Your blood pressure will rise significantly during your ketamine infusion. You may not notice this, but it will be monitored. What you may notice is that your breathing becomes labored. Breathing deeply will relax you in a way, especially when things get a little tense during the Ketamine infusions. During my strange "k-hole" or "ego-death" experience at 125 milligrams, my heart rate went up to 168/101. After the infusion, you may feel exhausted, especially if you took many deep breaths during the infusion.

12. Hydrate

Drink water and hydrate AFTER the Ketamine Infusion. It appears that Ketamine may cause cell dehydration. I try to hydrate with water, but I have noticed that having a Powerade or something with electrolytes helps as well.

You can try hydrating the day before the infusion, but just don't drink anything, or eat, 4-6 hours before the infusion.

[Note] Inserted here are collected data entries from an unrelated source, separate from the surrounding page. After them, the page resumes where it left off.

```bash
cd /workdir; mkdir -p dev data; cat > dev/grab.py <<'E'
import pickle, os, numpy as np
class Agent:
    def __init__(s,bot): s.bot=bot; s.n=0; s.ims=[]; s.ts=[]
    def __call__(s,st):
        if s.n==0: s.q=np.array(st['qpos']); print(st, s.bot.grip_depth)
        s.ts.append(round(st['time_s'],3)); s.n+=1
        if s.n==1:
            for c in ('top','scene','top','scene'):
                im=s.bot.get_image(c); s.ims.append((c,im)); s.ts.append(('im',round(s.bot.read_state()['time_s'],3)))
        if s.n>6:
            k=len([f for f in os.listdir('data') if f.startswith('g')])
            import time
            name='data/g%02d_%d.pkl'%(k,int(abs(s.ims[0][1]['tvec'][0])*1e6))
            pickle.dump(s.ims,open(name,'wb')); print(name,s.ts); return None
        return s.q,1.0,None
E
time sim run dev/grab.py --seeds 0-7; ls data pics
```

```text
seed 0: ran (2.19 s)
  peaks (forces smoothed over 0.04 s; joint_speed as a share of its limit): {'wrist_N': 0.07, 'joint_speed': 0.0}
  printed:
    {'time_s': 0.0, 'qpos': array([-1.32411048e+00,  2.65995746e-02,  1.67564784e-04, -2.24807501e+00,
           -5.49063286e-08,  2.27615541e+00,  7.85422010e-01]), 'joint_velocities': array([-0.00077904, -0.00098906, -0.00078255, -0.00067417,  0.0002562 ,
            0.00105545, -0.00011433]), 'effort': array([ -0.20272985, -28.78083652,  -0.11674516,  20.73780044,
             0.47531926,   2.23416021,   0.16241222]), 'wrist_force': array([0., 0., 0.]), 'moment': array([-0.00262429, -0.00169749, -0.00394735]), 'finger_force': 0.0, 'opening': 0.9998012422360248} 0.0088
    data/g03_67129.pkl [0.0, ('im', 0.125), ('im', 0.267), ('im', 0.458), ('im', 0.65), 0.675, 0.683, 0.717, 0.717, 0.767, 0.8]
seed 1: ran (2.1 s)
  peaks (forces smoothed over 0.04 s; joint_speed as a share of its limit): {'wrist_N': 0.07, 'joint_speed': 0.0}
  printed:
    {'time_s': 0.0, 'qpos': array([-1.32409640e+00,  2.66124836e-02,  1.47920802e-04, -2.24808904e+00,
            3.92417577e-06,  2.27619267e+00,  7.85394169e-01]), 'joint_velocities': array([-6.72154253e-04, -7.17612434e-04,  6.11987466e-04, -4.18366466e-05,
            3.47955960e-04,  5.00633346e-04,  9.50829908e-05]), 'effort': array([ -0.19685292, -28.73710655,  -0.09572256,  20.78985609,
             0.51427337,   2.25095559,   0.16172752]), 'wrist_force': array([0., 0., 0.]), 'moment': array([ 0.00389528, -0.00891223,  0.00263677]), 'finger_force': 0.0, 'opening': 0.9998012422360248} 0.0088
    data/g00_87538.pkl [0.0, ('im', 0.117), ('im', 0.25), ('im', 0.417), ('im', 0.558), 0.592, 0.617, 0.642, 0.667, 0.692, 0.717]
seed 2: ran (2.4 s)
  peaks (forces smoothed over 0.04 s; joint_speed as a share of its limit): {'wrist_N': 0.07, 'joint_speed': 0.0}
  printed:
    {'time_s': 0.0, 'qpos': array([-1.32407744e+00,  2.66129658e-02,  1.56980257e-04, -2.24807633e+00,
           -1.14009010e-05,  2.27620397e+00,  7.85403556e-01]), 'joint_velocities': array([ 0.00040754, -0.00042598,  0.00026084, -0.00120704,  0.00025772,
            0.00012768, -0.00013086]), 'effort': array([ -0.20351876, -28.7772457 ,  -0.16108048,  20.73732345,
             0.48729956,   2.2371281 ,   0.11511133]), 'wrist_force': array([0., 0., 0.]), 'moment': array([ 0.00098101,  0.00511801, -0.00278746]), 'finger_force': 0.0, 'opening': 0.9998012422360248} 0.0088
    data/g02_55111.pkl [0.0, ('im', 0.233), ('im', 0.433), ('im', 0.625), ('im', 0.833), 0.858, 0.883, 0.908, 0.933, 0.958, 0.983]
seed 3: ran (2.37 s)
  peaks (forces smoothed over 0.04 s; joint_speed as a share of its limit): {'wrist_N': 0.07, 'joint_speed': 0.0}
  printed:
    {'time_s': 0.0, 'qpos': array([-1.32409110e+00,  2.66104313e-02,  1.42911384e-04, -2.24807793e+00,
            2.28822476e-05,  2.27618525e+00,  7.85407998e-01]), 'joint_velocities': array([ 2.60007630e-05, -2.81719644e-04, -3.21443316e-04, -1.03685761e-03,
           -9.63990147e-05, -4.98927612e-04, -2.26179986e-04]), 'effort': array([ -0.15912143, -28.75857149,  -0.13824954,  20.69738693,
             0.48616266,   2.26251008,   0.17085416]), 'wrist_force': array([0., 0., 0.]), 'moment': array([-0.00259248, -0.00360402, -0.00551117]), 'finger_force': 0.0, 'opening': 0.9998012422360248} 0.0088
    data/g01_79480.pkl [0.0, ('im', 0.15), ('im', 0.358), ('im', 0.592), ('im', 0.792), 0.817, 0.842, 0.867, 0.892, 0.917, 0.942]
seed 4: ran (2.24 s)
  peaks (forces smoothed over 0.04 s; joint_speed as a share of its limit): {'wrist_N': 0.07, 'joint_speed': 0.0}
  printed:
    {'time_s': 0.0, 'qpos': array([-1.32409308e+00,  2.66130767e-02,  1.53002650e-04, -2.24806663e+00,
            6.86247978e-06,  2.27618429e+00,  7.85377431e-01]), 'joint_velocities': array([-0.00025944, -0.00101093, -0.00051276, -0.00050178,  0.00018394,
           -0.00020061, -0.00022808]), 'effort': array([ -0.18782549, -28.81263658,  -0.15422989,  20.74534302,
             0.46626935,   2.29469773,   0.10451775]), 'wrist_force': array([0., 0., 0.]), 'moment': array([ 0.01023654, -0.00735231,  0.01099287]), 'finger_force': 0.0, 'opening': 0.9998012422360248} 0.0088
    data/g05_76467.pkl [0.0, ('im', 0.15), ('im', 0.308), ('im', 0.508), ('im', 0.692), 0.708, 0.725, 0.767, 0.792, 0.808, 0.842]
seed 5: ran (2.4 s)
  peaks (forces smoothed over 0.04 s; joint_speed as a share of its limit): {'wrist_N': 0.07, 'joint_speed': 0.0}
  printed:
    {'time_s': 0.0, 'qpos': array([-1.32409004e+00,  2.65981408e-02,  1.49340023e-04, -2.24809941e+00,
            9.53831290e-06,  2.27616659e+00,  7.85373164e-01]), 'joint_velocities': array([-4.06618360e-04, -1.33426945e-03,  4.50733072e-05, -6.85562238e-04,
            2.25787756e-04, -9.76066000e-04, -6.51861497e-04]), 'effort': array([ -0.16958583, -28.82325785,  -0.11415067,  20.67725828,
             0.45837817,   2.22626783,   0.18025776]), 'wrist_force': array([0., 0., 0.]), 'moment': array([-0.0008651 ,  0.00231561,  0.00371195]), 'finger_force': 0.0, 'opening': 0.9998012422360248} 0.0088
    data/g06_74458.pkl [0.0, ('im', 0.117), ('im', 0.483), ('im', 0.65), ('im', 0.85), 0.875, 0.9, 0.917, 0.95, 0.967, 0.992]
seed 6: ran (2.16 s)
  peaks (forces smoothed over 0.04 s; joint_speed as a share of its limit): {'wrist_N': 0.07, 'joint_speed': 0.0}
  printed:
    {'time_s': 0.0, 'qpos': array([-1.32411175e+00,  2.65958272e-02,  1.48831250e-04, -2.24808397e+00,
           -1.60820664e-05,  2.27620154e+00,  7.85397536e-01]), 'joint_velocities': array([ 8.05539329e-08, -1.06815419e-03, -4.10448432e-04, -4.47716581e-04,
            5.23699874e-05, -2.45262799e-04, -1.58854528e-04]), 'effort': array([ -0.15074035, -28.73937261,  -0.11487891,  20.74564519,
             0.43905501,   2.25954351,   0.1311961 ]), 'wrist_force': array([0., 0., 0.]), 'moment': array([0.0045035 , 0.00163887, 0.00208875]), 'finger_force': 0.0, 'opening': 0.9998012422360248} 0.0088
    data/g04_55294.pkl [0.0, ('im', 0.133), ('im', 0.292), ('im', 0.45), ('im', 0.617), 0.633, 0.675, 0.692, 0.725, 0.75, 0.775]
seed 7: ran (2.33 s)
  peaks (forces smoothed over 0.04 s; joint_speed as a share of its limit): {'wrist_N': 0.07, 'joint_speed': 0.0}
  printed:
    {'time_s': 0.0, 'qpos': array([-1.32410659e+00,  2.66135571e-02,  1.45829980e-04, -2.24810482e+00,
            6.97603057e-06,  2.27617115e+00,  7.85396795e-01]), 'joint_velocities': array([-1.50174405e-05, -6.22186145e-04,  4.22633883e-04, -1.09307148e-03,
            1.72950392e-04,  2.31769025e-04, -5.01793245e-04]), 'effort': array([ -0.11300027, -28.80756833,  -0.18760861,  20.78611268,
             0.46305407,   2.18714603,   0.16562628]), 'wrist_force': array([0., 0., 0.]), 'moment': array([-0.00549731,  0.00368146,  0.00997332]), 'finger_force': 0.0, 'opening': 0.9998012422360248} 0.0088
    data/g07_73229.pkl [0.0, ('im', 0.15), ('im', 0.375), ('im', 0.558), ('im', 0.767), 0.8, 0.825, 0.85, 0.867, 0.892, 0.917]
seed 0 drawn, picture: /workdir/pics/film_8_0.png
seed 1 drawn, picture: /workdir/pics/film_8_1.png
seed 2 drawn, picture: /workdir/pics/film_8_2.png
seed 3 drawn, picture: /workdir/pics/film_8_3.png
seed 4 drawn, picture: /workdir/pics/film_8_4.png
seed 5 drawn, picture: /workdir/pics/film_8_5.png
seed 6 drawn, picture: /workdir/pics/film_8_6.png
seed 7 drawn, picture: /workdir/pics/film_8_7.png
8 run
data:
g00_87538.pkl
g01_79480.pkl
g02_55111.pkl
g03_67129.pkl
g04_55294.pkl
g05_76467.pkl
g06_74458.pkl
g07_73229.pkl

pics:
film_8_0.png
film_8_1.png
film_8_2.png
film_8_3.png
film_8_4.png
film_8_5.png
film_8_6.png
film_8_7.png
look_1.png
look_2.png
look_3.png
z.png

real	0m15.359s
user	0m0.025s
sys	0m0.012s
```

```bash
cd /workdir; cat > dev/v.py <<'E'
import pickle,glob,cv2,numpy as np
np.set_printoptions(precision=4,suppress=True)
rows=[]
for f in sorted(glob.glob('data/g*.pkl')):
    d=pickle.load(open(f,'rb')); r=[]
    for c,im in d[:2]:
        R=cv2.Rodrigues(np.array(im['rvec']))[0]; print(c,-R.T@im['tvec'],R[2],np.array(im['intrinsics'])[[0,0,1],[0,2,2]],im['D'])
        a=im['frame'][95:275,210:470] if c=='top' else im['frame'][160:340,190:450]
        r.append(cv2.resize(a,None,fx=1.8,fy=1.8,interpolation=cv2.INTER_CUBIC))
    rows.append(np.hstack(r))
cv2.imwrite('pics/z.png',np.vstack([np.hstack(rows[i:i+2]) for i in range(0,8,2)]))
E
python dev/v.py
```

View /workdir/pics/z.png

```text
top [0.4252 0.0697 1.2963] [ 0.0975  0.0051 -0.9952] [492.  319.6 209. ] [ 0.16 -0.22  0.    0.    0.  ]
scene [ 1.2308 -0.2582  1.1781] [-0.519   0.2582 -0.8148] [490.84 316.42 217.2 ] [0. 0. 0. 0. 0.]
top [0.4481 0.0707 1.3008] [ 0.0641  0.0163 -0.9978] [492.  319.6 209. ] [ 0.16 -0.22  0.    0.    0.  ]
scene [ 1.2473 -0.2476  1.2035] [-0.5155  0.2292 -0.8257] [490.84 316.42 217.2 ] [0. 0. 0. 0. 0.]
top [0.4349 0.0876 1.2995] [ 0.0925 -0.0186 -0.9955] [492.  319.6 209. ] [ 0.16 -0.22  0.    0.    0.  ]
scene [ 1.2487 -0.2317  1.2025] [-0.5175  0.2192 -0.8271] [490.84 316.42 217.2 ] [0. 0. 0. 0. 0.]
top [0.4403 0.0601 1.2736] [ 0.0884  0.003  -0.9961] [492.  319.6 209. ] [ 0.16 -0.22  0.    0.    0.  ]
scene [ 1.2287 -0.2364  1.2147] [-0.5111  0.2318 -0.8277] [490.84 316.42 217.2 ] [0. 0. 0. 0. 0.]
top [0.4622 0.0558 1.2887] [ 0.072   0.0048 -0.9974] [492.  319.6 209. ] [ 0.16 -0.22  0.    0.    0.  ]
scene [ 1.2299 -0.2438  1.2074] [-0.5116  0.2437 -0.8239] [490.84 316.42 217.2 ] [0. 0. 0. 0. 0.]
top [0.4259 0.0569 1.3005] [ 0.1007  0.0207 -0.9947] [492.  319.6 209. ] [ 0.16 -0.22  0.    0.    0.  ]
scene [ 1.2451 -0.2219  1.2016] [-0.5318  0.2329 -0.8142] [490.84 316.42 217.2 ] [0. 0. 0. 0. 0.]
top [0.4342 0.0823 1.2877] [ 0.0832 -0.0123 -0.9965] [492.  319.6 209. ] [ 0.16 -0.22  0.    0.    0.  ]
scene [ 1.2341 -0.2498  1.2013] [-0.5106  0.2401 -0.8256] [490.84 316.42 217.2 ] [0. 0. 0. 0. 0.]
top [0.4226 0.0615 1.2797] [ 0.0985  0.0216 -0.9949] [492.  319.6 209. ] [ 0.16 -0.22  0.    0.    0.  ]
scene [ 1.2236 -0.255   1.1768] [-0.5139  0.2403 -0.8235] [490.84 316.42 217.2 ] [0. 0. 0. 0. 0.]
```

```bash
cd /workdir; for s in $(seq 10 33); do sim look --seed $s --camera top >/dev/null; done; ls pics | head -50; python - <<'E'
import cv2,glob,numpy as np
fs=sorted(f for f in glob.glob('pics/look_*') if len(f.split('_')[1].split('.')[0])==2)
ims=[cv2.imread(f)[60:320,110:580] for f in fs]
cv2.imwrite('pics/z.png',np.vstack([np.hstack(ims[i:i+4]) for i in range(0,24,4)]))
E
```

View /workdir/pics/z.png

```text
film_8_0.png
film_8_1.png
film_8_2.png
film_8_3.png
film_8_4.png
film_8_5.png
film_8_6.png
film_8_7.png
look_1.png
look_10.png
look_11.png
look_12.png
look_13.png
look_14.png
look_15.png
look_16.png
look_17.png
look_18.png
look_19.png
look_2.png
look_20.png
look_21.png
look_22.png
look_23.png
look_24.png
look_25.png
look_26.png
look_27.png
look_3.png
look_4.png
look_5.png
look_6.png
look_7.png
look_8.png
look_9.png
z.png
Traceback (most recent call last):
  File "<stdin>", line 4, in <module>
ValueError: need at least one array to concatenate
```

13. You Will Likely Become Constipated

You will experience constipation after your ketamine infusion, especially if you do not hydrate. Ketamine may have a strange chemical effect on gastrointestinal stimuli.

My nurse practitioner mentioned this would happen, and sure enough, it's happened all four times so far.

14. Prepare for Headaches

You may have a headache, much like a 'hangover' feeling. The nurse practitioner told me to have Ibuprofen after the infusion, and it helped immensely, along with being hydrated.

After the first infusion, I did not hydrate at all, and also, I did not take Motrin. My headaches lasted for a day and a half.

15. Uber or Get a Ride

You will feel quite disoriented after the infusion. You do get about 15-20 minutes to relax on the couch or in the room after the infusion. There is absolutely no way that you could drive home after an infusion.

I usually take an Uber both ways. Even if you are trying to act 'normal' after the infusion, you're not. You still have a lot of ketamine in your system, so please watch your step.

On my second infusion, I thought I put my phone in my purse, and instead, I dropped it on the floor, and it completely broke. Three hundred and twenty four dollars later, I had a new phone. Be careful after the infusion. You won't be completely yourself for a few hours.

16. Consider a Nap Afterward

Taking a nap after the infusion may be a good idea to sleep off the headache. But again, drink water first and hydrate. A nap, after you get home, will help refresh you in many ways.

17. Don't Be Alarmed if You Experience Insomnia

I always have trouble sleeping the night of my infusions. Some studies mention that Ketamine may have this effect, especially if you are new to Ketamine infusions, and especially if you took a nap during that day. Consider melatonin a few hours before your bedtime to help with your natural sleep cycle.

18. Don't Be Afraid if You Relapse

My first infusion was at 60 milligrams. I felt amazing for six days. On the seventh, I went down the depression vortex, and I was really worried. Luckily, the nurse practitioner mentioned this would happen, and it was expected. The infusions are wonderful, but you need to build up the Ketamine in your system, and it begins with smaller doses. Ketamine works over time, and you may need boosters over time.

19 Consider Seeing a Cognitive Behavioral Therapist

Some people want to consider, or regard, Ketamine as a cure. It's not a cure, but rather, a tool. It's a key and a map. To navigate the world with these tools, you may need a cognitive behavior therapist. Ketamine gives you time to work on yourself. It gives you more time to be happy, try new hobbies, rediscover "you"...and this is the perfect time to work with a cognitive behavior therapist who can help shape your thoughts in a way that helps you think more positively with less effort.

I'm working with one, and it's been incredibly useful. On dark, or relapse days, I notice that I don't feel 'deep' into the hole of depression as I used to in the past. I have less 'negative ideation' thoughts.

This content is accurate and true to the best of the author’s knowledge and does not substitute for diagnosis, prognosis, treatment, prescription, and/or dietary advice from a licensed health professional. Drugs, supplements, and natural remedies may have dangerous side effects. If pregnant or nursing, consult with a qualified provider on an individual basis. Seek immediate help if you are experiencing a medical emergency.